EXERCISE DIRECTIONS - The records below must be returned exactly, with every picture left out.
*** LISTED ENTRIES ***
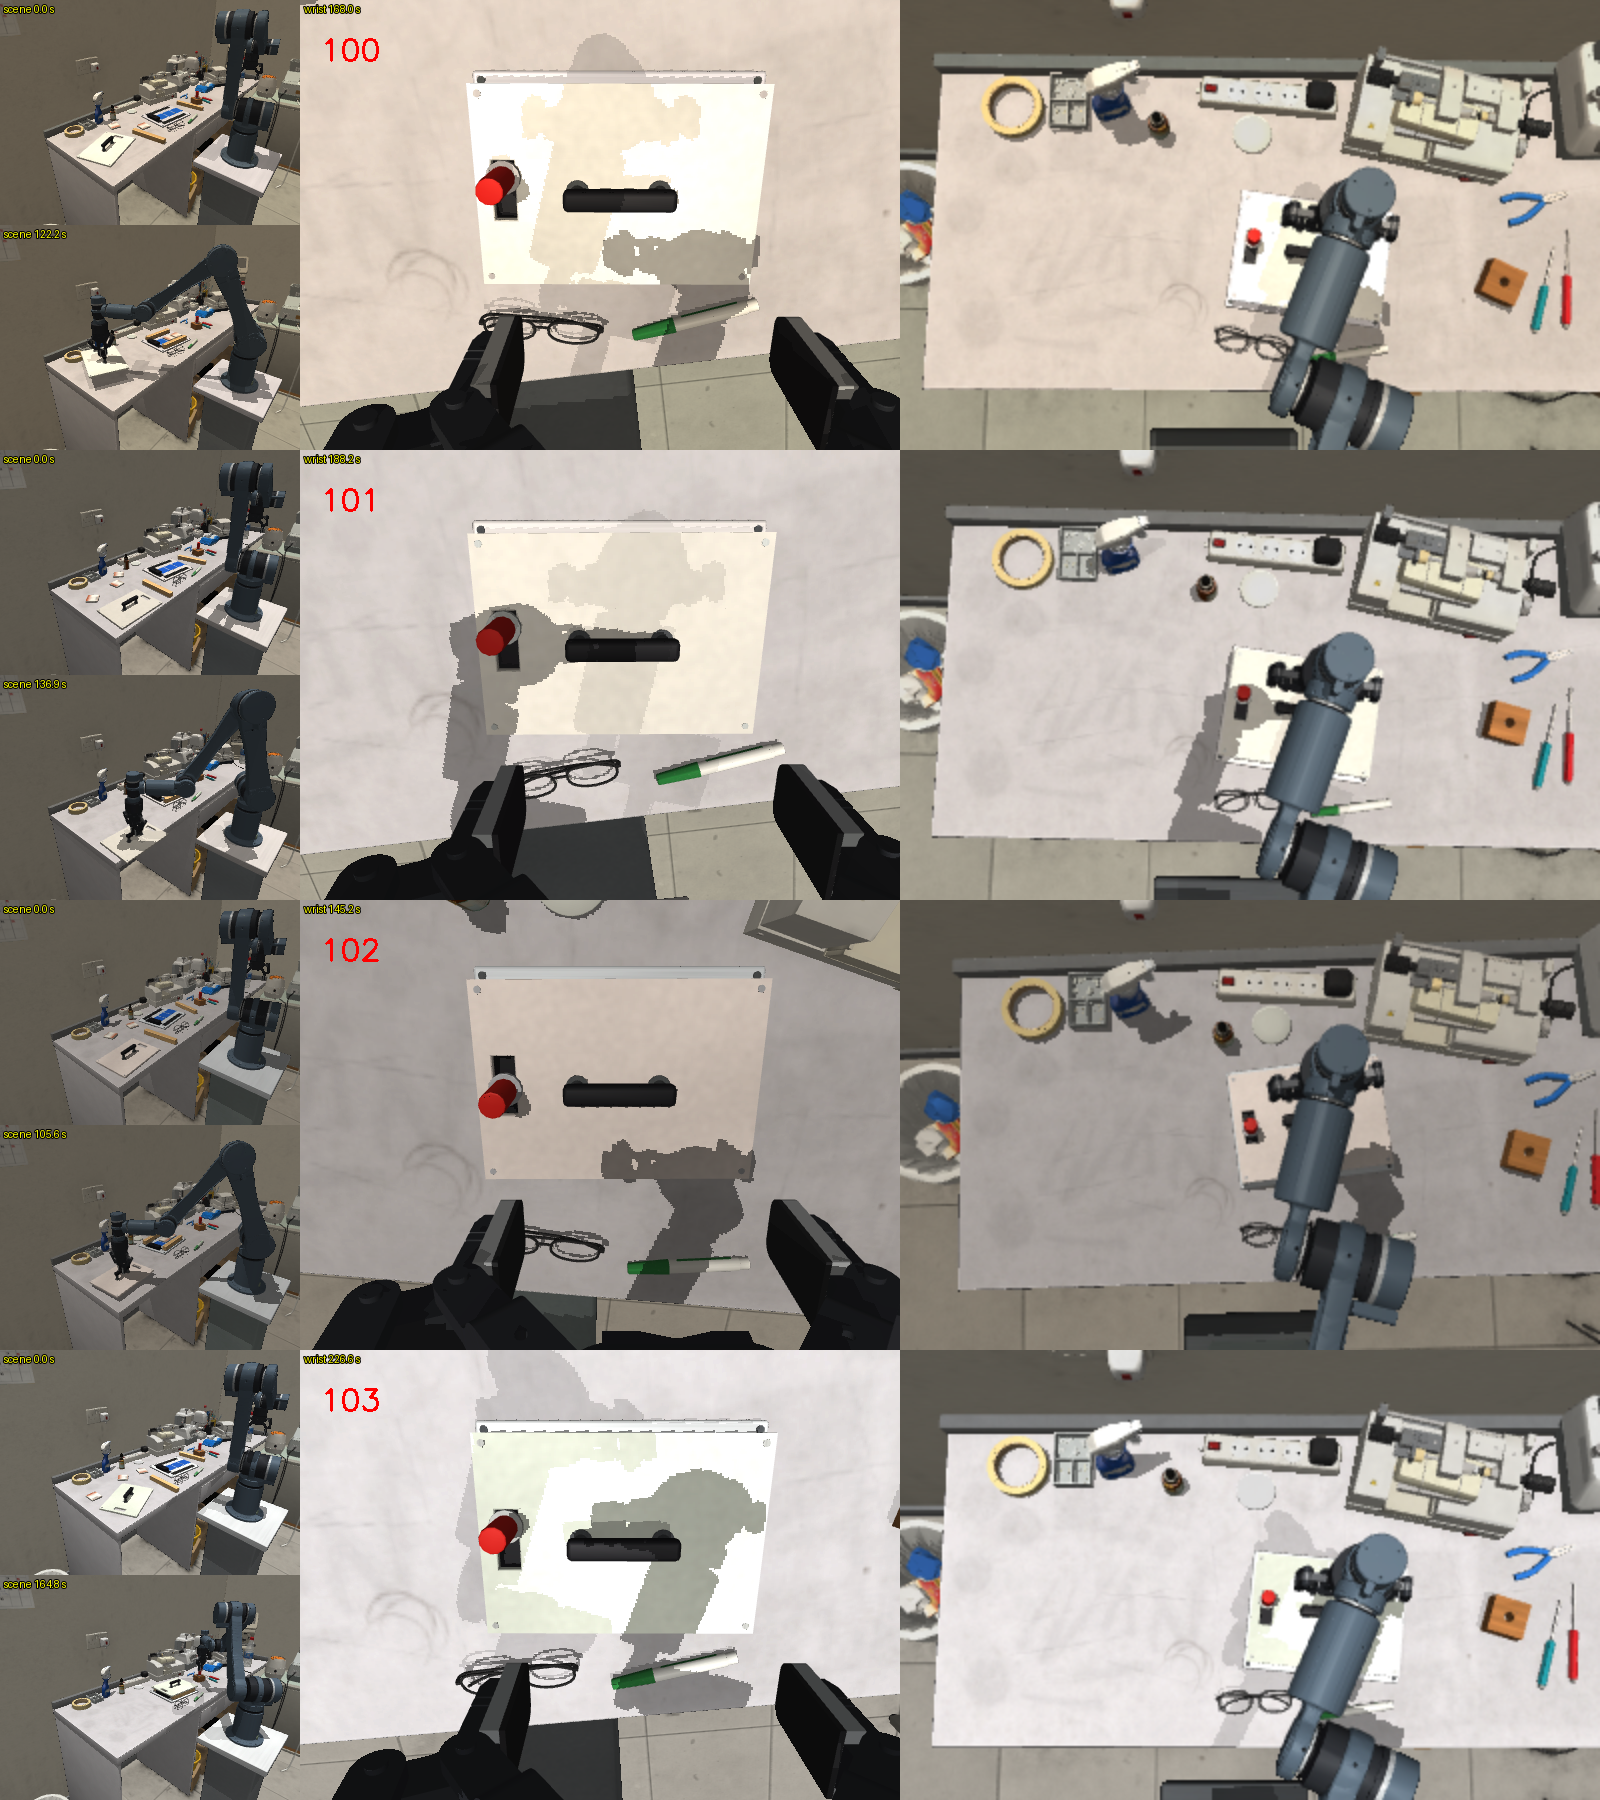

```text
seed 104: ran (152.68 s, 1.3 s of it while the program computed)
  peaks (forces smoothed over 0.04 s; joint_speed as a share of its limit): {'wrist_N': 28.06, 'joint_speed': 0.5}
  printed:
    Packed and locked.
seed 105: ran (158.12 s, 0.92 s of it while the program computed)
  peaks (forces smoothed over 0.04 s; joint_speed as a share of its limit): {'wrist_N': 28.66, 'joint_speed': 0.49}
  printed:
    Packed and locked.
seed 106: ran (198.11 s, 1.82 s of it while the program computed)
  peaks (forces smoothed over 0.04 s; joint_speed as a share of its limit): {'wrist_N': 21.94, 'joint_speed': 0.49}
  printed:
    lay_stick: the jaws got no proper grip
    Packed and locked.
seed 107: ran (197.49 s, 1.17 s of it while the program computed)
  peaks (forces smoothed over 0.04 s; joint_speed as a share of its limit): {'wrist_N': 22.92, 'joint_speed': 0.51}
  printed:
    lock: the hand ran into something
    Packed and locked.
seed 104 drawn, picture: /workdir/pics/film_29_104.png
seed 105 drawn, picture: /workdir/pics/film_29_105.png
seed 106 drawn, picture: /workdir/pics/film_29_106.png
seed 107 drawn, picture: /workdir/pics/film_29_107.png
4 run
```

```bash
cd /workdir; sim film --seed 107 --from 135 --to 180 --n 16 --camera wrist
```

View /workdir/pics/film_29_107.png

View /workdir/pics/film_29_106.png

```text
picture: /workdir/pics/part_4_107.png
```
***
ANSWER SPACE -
```text
seed 104: ran (152.68 s, 1.3 s of it while the program computed)
  peaks (forces smoothed over 0.04 s; joint_speed as a share of its limit): {'wrist_N': 28.06, 'joint_speed': 0.5}
  printed:
    Packed and locked.
seed 105: ran (158.12 s, 0.92 s of it while the program computed)
  peaks (forces smoothed over 0.04 s; joint_speed as a share of its limit): {'wrist_N': 28.66, 'joint_speed': 0.49}
  printed:
    Packed and locked.
seed 106: ran (198.11 s, 1.82 s of it while the program computed)
  peaks (forces smoothed over 0.04 s; joint_speed as a share of its limit): {'wrist_N': 21.94, 'joint_speed': 0.49}
  printed:
    lay_stick: the jaws got no proper grip
    Packed and locked.
seed 107: ran (197.49 s, 1.17 s of it while the program computed)
  peaks (forces smoothed over 0.04 s; joint_speed as a share of its limit): {'wrist_N': 22.92, 'joint_speed': 0.51}
  printed:
    lock: the hand ran into something
    Packed and locked.
seed 104 drawn, picture: /workdir/pics/film_29_104.png
seed 105 drawn, picture: /workdir/pics/film_29_105.png
seed 106 drawn, picture: /workdir/pics/film_29_106.png
seed 107 drawn, picture: /workdir/pics/film_29_107.png
4 run
```

```bash
cd /workdir; sim film --seed 107 --from 135 --to 180 --n 16 --camera wrist
```

View /workdir/pics/film_29_107.png

View /workdir/pics/film_29_106.png

```text
picture: /workdir/pics/part_4_107.png
```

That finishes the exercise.